2. La pochette : un grand moment Spinal Tap
L'artwork est l'oeuvre de Graham Wright, le technicien batterie de Bill Ward, graphiste à ses heures. Le projet présentait les quatre musiciens tout de noir vêtus, posant devant un miroir. Les costumes n'ayant pas été livrés le jour de la prise de vue, les brummies ont dû poser "comme ils étaient", les costumes auraient dû être rajoutés en insert par la suite mais l'insert n'a jamais été réalisé et la pochette de l'album reprend la photographie transitoire avec Geezer Butler et Tony Iommi en costard bleu et blanc, Ozzy dans une robe d'intérieur en soie et un Bill Ward imberbe posant dans un leggin rouge emprunté à sa femme. Même si BLACK SABBATH n'a jamais donné l'impression d'accorder beaucoup d'importance à ses artwork, celui de
Sabotage est particulièrement terrible....mais illustre finalement bien le titre!

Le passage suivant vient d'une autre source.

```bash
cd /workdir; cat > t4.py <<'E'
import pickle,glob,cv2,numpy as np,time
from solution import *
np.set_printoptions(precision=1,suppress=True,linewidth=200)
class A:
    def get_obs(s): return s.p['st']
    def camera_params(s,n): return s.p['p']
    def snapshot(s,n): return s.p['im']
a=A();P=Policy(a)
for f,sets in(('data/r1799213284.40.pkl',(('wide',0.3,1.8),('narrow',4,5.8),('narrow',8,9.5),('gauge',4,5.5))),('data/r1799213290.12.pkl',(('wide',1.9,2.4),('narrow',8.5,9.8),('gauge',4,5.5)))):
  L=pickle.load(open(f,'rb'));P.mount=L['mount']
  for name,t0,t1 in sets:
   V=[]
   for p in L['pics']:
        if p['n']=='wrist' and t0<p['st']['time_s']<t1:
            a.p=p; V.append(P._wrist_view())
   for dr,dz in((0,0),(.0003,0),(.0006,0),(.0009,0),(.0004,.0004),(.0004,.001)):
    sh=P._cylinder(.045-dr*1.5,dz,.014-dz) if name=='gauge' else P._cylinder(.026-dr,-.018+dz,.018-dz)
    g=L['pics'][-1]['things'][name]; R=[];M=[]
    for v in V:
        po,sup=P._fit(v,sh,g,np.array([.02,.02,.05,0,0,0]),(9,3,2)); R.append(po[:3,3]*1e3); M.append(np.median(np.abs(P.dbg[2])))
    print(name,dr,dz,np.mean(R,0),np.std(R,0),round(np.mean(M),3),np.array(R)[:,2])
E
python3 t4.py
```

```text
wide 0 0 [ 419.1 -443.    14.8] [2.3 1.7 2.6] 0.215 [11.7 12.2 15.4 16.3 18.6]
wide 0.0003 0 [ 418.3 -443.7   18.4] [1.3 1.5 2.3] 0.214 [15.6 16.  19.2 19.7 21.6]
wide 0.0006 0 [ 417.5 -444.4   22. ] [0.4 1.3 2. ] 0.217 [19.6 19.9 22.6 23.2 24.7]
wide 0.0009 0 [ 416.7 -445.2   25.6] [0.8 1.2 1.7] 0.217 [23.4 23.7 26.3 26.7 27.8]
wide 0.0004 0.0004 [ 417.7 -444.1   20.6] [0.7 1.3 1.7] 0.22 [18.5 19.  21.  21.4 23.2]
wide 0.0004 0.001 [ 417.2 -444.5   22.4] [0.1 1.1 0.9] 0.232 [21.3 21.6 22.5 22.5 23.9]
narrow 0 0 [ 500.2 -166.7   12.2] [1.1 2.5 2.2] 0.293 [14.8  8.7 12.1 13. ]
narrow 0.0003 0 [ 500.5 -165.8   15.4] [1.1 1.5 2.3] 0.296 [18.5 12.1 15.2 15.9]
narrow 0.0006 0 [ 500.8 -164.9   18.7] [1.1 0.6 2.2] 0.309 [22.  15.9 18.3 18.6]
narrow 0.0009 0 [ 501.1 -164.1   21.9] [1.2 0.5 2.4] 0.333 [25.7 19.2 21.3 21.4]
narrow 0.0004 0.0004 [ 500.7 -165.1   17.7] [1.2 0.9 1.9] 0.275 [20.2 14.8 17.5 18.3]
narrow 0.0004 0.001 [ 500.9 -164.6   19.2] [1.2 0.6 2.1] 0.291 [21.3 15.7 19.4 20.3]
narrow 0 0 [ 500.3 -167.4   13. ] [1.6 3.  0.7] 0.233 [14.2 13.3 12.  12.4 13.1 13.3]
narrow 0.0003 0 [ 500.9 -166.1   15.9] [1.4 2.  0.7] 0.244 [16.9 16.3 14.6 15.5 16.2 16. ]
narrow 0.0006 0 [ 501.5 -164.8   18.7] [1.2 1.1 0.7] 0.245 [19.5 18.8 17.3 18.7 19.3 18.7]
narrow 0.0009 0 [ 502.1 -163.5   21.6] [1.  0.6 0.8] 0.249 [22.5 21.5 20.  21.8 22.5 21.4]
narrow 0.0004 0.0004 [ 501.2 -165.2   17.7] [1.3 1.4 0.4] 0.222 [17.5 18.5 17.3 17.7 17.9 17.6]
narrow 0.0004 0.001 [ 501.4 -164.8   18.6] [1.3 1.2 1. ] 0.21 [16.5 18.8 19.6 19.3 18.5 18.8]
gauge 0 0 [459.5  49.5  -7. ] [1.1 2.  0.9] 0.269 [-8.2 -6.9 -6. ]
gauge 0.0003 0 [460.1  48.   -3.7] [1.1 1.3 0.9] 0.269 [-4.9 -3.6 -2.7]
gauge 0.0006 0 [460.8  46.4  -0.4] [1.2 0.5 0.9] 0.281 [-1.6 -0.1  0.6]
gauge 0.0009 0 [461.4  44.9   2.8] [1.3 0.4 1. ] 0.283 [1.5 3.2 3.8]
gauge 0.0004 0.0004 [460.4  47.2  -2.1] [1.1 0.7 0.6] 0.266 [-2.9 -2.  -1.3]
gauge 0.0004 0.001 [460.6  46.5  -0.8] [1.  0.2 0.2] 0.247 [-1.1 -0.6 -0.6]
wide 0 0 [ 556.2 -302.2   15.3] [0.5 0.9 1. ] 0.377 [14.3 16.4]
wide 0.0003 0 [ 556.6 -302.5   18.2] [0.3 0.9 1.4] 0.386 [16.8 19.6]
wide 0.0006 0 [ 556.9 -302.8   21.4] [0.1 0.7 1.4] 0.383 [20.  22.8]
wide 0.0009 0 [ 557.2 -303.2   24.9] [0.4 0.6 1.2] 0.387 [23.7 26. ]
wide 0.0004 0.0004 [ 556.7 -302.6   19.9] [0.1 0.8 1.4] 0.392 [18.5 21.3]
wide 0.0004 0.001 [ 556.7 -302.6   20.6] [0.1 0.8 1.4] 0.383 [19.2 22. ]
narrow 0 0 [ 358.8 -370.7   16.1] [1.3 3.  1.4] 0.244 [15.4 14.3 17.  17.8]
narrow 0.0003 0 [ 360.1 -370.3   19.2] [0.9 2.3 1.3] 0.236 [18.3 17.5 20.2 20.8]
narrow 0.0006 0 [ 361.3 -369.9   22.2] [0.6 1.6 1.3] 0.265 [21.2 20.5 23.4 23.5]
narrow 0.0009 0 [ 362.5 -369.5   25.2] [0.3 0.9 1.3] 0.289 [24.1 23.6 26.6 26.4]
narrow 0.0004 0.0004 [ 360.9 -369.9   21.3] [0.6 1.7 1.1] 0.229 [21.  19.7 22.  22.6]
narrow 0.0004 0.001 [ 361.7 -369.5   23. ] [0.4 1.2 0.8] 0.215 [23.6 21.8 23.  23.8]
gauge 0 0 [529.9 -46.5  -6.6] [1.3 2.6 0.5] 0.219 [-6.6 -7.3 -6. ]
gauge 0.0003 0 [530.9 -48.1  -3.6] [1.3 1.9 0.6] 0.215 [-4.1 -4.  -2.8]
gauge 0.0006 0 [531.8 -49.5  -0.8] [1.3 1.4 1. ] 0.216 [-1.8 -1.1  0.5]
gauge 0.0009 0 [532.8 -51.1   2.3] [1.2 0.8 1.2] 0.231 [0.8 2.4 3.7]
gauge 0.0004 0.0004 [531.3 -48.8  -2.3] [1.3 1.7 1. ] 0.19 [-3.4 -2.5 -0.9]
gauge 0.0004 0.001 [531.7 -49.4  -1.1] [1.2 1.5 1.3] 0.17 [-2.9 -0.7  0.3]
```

3. Les compos : Audace, innovation, génie et rancœur
Reprenant un schéma narratif éprouvé,
Sabotage est une successions de moments forts et de respirations plus légères. Une attaque frontale brutale avec “Hole in the Sky” délicieusement groovy où la batterie de Bill Ward mène la danse à grands coups de cymbales, accompagnant un de ces riff signature qui se gravent aisément dans le cortex. “Don’t start too late”, instrumental à la guitare classique qui prépare le terrain au proto - Thrash “Symptom of the universe”. Un morceau en deux parties, la première très lourde est soutenue par un riff d’anthologie, un chant agressif, la seconde est une impro instrumentale qui repose sur un motif différent. Vient ensuite “Megalomania”, l'un des morceaux les plus marquants de la galette. C'est aussi une compo en deux parties. Il y a d’abord une ouverture mélancolique, où une superbe rythmique et des nappes de claviers soutiennent le chant désespéré et geignard d’un Ozzy plus juste que jamais dans un registre qui lui sied à merveille. Après trois minutes de cette complainte qui vous broie le cœur dans un étau et alors qu'on commence à s'ennuyer un peu, survient un break monumental laissant exploser toute l’agressivité contenue. Un riff qui cisaille, une rythmique qui écrase et un chant qui assène le coup de grâce. On remet une couche de gras lourd et méchant avec le mid tempo “The Thrill of it all” qui débouche sur “Supertzar” une longue construction instrumentale pour laquelle Tony convoque en studio un orchestre au grand complet, une harpiste et un chœur magistral. Une piste ovni, 100% BLACK SABBATH qui s’insère parfaitement dans les compos du groupe. Le disque s'achève sur “The writ”, une compo Doom plombée sur laquelle le texte très noir de Ozzy se cale à la perfection.
En conclusion,
Sabotage est la preuve éclatante que le Sab tient encore le cap dans la tourmente. C’est un album comme on les aime, avec ses moments forts, ses moments de grâce et une sensibilité mélancolique à fleur de peau. La seule chose dont le Sab aurait à rougir sur ce disque, c’est le pantalon affligeant de Bill Ward, mais je suis prêt à parier que l’intéressé s’en fout complètement! Vous l'aurez compris, je fais partie de ceux qui considèrent cet album comme l'un des plus intéressants de la discographie du Sab. Il n'a pas l'importance historique de
Paranoïd ou
Master Of Reality et ne comporte aucun vrai tube, mais il est l'un des ultimes témoignages de l'inspiration et du "génie" du groupe, au crépuscule de son Age d'Or.